Ks. prałat Mikołaj Mróz - U mnie nastąpiło to bardzo ewolucyjnie i spokojnie, jednak wybierając liceum zrobiłem to już z myślą, żeby pójść do seminarium. Wtedy bowiem matura nie była tak powszechna wśród młodzieży jak dzisiaj. Zawodówka dawała zajęcie i szybką perspektywę pracy. W mojej miejscowości, z mojego rocznika tylko dwoje z nas poszło do liceum, a było nas chyba 30.
- Ksiądz prałat pochodzi z okolic Strzelec Opolskich...
- Tak, z miejscowości Staniszcze Wielkie. W Strzelcach Opolskich kończyłem liceum, które wtedy nie było profilowane. Przy odbieraniu świadectwa maturalnego nie mogłem zdradzić, jakie rzeczywiście mam plany, bo bym go nie dostał. Mówiłem więc, że idę na prawo do Wrocławia. Był 1964 rok a ja wstąpiłem do Wyższego Seminarium Duchownego w Nysie.
- Dzisiaj mówi się o deficycie powołań. Jak to wyglądało wtedy?
- To były również bardzo nieliczne roczniki. Trudno powiedzieć, czy chodziło tu o czasy głębokiego komunizmu. Socjologia nie potrafi tego wytłumaczyć. W każdym bądź razie nas było jedenastu, z tego trzech repetentów. Przed i po nas to również były nieliczne roczniki - nawet mniej liczne niż są teraz.
- Po studiach przyszedł doniosły moment wyświęcenia na kapłana przez biskupa ordynariusza Franciszka Jopa i msza prymicyjna. Czy ksiądz był pierwszym po wojnie wyświęconym kapłanem w swojej miejscowości?
- Nie. Nasza miejscowość była bardzo płodna pod tym względem. To była parafia składająca się z trzech miejscowości, licząca ok. 3 tys. mieszkańców, z której na tamten czas pochodziło 17, czy 18 kapłanów. Kiedy przyszedłem do seminarium to ze Staniszczy było nas sześciu.
Nawet dobrze nie pamiętam swojej mszy prymicyjnej. Mam za to zdjęcia z tamtego momentu. Jakoś do zewnętrznych przejawów ceremoniału nie przywiązuję wagi, tak jak prawie wcale nie przywiązuję wagi do zbierania zdjęć.

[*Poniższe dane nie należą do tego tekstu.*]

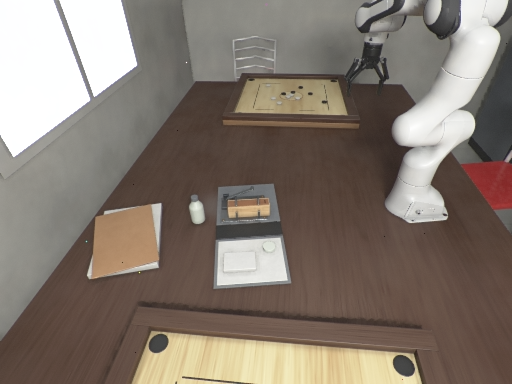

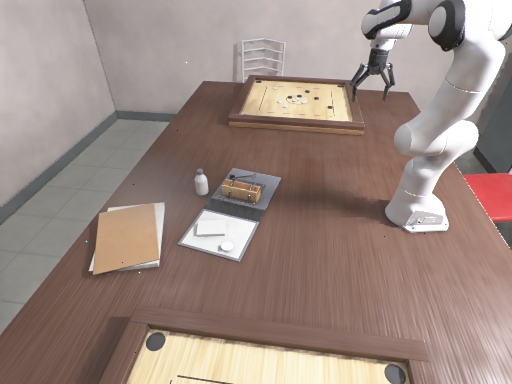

Msza została odprawiona tydzień po przyjęciu święceń, a była taka tradycja, że czasu poprzedzającego nie należało spędzać w domu, więc pojechałem do proboszcza koło Raciborza. Nie uczestniczyłem więc w przygotowaniach.
Wszystko wyglądało zupełnie inaczej niż to wygląda dzisiaj - chociażby pod kątem przyjęcia prymicyjnego. Nie było cateringu, przyjęcia w restauracji. Wszystko odbyło się w sali na parafii, gdzie zmieściło się 100-120 osób, a jedzenie zostało przygotowane w domu.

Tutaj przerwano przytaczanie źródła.